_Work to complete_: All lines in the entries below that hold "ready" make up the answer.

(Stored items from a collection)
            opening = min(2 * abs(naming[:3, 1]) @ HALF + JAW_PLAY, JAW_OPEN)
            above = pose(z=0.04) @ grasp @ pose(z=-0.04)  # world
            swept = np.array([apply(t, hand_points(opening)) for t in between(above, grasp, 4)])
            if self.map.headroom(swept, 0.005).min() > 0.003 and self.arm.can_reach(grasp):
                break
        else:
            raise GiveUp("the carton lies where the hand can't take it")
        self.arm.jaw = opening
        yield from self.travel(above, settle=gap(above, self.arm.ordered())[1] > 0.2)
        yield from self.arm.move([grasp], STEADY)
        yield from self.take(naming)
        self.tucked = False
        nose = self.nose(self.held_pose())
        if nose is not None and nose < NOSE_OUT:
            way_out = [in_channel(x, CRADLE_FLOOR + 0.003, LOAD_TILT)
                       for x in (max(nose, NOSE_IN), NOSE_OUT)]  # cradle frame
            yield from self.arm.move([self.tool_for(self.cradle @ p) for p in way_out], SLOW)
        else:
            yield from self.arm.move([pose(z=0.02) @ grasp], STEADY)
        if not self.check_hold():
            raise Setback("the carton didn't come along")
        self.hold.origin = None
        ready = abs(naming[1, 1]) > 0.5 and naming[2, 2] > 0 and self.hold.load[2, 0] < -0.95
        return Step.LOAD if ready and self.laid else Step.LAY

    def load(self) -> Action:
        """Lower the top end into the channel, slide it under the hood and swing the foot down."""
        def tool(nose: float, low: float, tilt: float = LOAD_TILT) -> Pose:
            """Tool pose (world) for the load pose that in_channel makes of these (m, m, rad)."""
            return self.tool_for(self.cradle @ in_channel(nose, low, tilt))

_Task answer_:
        ready = abs(naming[1, 1]) > 0.5 and naming[2, 2] > 0 and self.hold.load[2, 0] < -0.95
        return Step.LOAD if ready and self.laid else Step.LAY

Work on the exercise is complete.